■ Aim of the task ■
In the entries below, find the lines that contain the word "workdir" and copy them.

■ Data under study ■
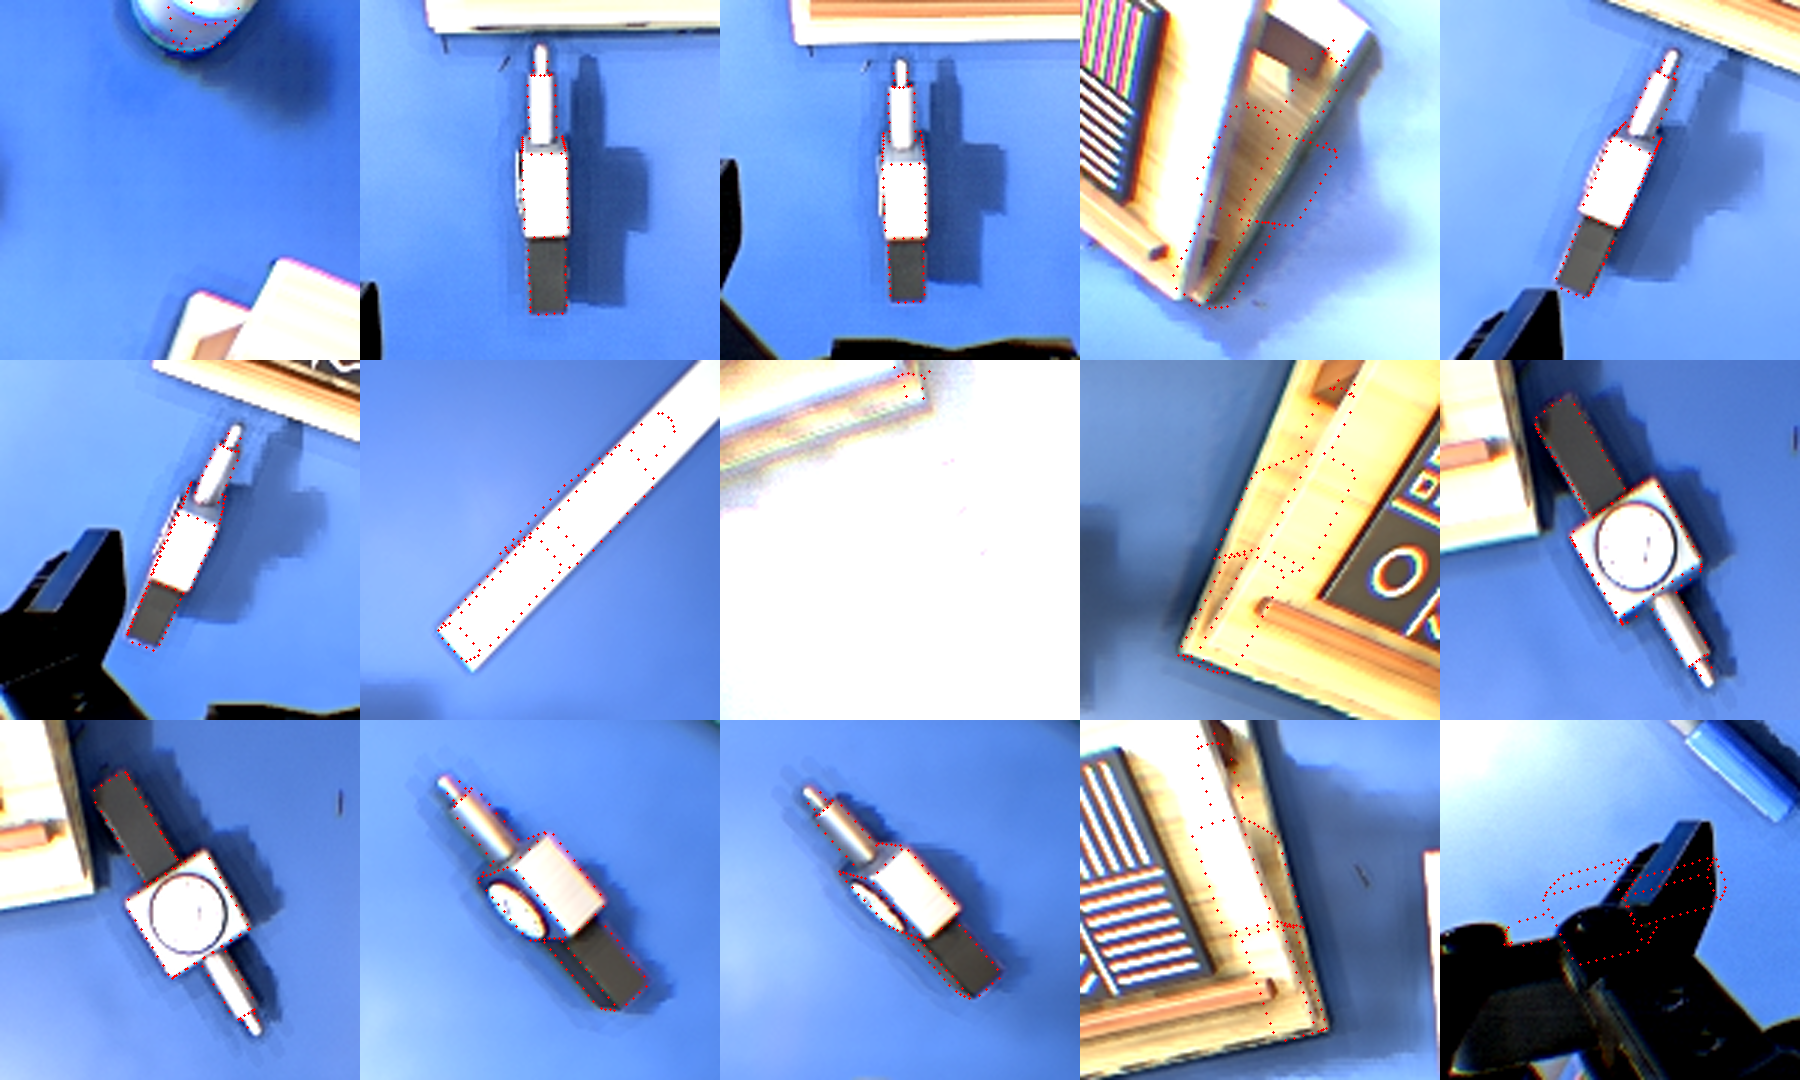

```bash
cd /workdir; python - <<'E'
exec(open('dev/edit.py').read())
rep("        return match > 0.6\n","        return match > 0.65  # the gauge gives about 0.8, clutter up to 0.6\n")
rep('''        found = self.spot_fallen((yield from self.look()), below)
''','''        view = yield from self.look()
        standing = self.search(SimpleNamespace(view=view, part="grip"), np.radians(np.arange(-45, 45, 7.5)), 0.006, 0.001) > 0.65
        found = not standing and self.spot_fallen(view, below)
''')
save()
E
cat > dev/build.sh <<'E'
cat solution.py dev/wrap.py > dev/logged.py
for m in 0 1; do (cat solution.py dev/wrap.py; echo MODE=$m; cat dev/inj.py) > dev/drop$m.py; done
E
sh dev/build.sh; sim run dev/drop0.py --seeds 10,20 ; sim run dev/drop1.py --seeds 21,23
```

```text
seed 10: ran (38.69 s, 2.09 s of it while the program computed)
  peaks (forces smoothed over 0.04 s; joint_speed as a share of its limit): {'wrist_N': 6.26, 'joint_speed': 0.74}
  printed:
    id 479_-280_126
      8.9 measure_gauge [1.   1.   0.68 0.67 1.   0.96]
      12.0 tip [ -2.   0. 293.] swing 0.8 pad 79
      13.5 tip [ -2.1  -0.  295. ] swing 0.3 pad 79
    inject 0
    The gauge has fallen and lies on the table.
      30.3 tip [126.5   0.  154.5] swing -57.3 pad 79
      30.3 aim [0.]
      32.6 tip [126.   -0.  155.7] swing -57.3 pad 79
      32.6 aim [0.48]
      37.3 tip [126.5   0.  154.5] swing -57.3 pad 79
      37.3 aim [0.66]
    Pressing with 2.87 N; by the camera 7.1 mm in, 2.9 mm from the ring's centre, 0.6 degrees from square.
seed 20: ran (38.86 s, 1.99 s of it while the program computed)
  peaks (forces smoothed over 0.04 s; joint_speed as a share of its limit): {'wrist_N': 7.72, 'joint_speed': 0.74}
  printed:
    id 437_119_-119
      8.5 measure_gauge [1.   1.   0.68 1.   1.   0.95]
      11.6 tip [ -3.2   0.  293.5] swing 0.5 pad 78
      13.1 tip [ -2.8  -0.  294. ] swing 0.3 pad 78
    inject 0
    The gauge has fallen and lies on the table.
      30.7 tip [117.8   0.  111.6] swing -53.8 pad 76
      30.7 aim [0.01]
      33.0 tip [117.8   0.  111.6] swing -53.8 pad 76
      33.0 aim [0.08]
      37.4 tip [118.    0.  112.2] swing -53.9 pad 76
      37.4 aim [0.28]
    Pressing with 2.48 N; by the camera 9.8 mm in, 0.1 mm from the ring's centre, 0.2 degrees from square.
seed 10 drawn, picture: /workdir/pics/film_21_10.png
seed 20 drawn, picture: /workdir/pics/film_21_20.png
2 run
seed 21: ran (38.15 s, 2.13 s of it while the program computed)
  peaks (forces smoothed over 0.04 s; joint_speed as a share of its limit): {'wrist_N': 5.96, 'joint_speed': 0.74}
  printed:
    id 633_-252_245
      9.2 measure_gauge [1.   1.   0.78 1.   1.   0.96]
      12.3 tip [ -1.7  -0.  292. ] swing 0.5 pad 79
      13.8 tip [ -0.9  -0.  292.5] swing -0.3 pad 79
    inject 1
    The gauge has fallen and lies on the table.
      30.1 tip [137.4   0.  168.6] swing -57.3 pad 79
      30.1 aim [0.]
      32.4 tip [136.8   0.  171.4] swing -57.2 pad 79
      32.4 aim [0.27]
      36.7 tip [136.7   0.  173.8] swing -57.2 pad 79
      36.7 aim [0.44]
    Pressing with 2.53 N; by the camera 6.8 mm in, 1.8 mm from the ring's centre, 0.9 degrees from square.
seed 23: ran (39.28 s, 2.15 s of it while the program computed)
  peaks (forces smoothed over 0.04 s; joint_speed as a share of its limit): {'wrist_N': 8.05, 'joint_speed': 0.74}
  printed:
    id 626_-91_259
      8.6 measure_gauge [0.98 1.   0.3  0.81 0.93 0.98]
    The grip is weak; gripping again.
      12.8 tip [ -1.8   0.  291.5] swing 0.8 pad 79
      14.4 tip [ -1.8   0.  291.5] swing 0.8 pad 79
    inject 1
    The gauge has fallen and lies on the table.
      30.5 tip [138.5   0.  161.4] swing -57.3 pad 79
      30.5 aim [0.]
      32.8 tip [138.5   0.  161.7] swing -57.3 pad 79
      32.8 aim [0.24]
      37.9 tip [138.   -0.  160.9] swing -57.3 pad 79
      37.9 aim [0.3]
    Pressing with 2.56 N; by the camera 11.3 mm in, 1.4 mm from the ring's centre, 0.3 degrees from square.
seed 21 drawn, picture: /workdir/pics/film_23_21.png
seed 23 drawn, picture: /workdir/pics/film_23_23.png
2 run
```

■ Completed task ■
cd /workdir; python - <<'E'
seed 10 drawn, picture: /workdir/pics/film_21_10.png
seed 20 drawn, picture: /workdir/pics/film_21_20.png
seed 21 drawn, picture: /workdir/pics/film_23_21.png
seed 23 drawn, picture: /workdir/pics/film_23_23.png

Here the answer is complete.